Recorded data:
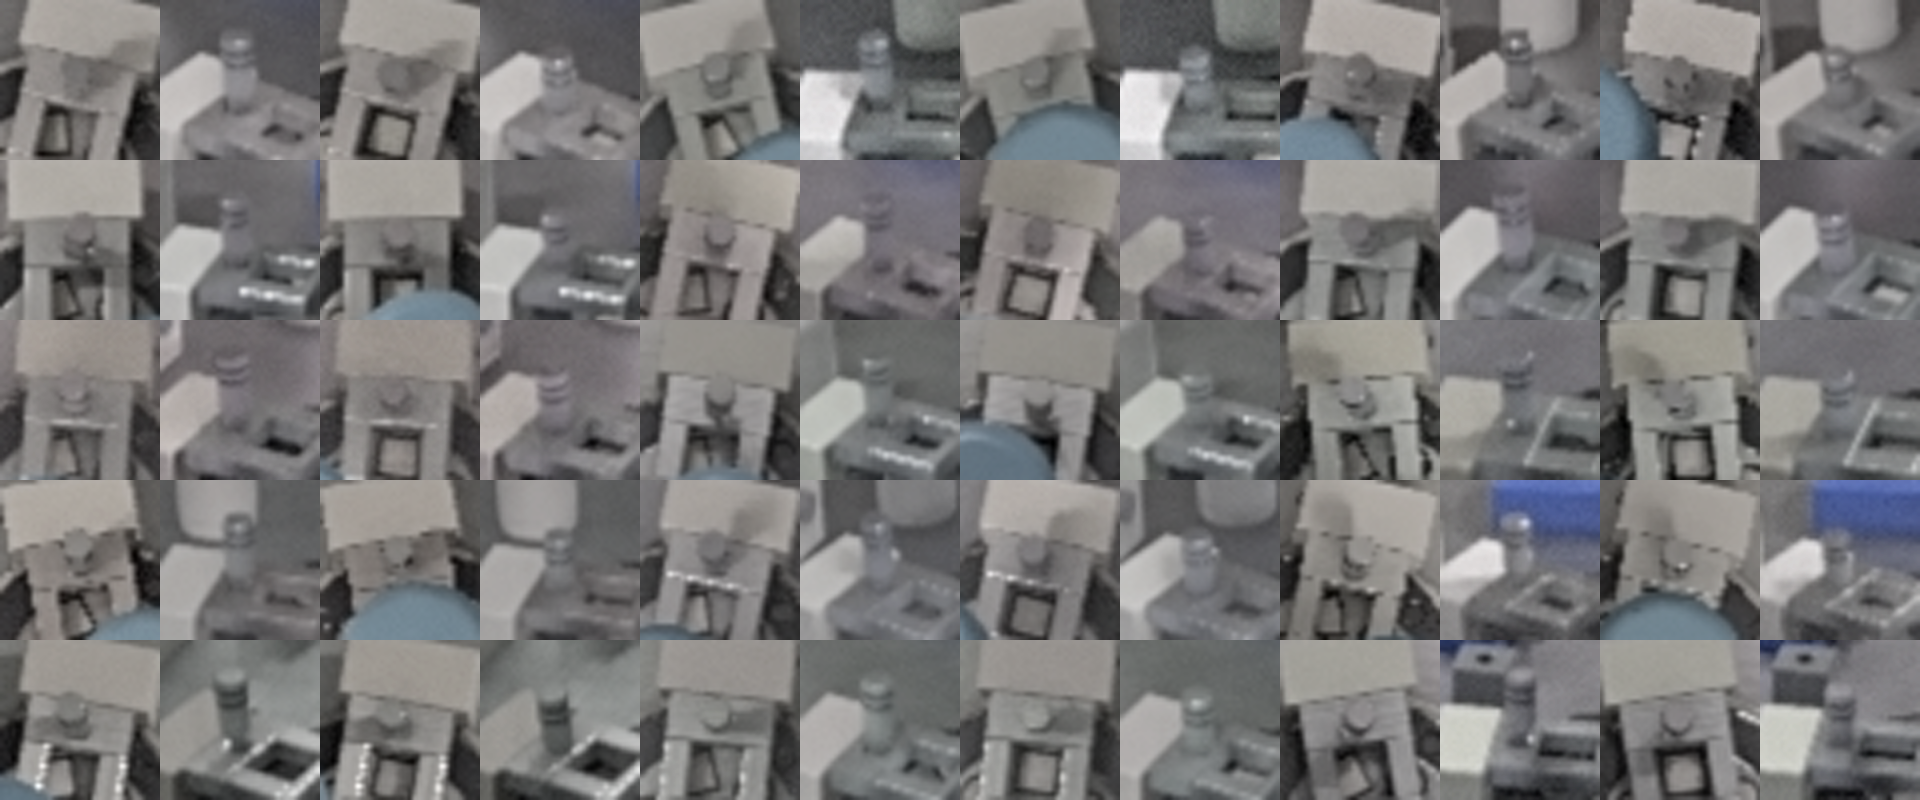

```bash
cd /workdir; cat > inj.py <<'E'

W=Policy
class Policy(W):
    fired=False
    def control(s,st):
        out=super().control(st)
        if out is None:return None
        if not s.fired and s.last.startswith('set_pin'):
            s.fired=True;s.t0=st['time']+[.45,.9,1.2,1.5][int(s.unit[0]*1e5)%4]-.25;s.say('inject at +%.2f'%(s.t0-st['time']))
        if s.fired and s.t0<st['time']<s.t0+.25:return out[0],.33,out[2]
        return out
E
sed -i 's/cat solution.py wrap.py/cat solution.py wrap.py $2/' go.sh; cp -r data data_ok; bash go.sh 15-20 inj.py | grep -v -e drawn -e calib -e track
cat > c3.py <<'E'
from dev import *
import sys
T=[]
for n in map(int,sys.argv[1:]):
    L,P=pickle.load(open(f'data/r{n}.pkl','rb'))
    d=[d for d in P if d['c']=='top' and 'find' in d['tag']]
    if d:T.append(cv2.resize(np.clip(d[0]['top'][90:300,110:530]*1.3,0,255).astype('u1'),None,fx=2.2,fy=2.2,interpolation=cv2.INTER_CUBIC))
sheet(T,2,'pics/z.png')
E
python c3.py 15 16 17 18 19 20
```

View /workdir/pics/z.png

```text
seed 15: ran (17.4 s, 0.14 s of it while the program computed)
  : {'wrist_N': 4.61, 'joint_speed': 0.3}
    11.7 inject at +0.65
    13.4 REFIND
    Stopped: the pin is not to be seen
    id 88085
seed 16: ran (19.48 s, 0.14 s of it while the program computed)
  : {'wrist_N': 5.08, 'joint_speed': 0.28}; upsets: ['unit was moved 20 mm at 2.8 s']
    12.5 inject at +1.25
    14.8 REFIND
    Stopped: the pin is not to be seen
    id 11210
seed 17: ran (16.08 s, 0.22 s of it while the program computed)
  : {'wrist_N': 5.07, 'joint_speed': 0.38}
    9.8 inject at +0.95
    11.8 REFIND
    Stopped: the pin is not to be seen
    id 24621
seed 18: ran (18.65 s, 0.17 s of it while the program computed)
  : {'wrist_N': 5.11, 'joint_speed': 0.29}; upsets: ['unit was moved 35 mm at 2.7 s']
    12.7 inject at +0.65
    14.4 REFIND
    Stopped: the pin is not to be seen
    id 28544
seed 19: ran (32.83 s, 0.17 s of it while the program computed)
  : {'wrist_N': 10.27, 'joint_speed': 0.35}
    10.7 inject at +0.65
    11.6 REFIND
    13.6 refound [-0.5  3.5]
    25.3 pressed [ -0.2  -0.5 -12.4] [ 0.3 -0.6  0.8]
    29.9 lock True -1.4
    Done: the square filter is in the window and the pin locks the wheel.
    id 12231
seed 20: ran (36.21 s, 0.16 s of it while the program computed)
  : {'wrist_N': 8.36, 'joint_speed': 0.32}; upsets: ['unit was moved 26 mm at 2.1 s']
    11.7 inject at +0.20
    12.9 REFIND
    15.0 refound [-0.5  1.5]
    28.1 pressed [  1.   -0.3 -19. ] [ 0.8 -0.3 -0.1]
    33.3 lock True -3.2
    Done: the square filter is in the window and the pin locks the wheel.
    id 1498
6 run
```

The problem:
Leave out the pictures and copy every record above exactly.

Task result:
```bash
cd /workdir; cat > inj.py <<'E'

W=Policy
class Policy(W):
    fired=False
    def control(s,st):
        out=super().control(st)
        if out is None:return None
        if not s.fired and s.last.startswith('set_pin'):
            s.fired=True;s.t0=st['time']+[.45,.9,1.2,1.5][int(s.unit[0]*1e5)%4]-.25;s.say('inject at +%.2f'%(s.t0-st['time']))
        if s.fired and s.t0<st['time']<s.t0+.25:return out[0],.33,out[2]
        return out
E
sed -i 's/cat solution.py wrap.py/cat solution.py wrap.py $2/' go.sh; cp -r data data_ok; bash go.sh 15-20 inj.py | grep -v -e drawn -e calib -e track
cat > c3.py <<'E'
from dev import *
import sys
T=[]
for n in map(int,sys.argv[1:]):
    L,P=pickle.load(open(f'data/r{n}.pkl','rb'))
    d=[d for d in P if d['c']=='top' and 'find' in d['tag']]
    if d:T.append(cv2.resize(np.clip(d[0]['top'][90:300,110:530]*1.3,0,255).astype('u1'),None,fx=2.2,fy=2.2,interpolation=cv2.INTER_CUBIC))
sheet(T,2,'pics/z.png')
E
python c3.py 15 16 17 18 19 20
```

View /workdir/pics/z.png

```text
seed 15: ran (17.4 s, 0.14 s of it while the program computed)
  : {'wrist_N': 4.61, 'joint_speed': 0.3}
    11.7 inject at +0.65
    13.4 REFIND
    Stopped: the pin is not to be seen
    id 88085
seed 16: ran (19.48 s, 0.14 s of it while the program computed)
  : {'wrist_N': 5.08, 'joint_speed': 0.28}; upsets: ['unit was moved 20 mm at 2.8 s']
    12.5 inject at +1.25
    14.8 REFIND
    Stopped: the pin is not to be seen
    id 11210
seed 17: ran (16.08 s, 0.22 s of it while the program computed)
  : {'wrist_N': 5.07, 'joint_speed': 0.38}
    9.8 inject at +0.95
    11.8 REFIND
    Stopped: the pin is not to be seen
    id 24621
seed 18: ran (18.65 s, 0.17 s of it while the program computed)
  : {'wrist_N': 5.11, 'joint_speed': 0.29}; upsets: ['unit was moved 35 mm at 2.7 s']
    12.7 inject at +0.65
    14.4 REFIND
    Stopped: the pin is not to be seen
    id 28544
seed 19: ran (32.83 s, 0.17 s of it while the program computed)
  : {'wrist_N': 10.27, 'joint_speed': 0.35}
    10.7 inject at +0.65
    11.6 REFIND
    13.6 refound [-0.5  3.5]
    25.3 pressed [ -0.2  -0.5 -12.4] [ 0.3 -0.6  0.8]
    29.9 lock True -1.4
    Done: the square filter is in the window and the pin locks the wheel.
    id 12231
seed 20: ran (36.21 s, 0.16 s of it while the program computed)
  : {'wrist_N': 8.36, 'joint_speed': 0.32}; upsets: ['unit was moved 26 mm at 2.1 s']
    11.7 inject at +0.20
    12.9 REFIND
    15.0 refound [-0.5  1.5]
    28.1 pressed [  1.   -0.3 -19. ] [ 0.8 -0.3 -0.1]
    33.3 lock True -3.2
    Done: the square filter is in the window and the pin locks the wheel.
    id 1498
6 run
```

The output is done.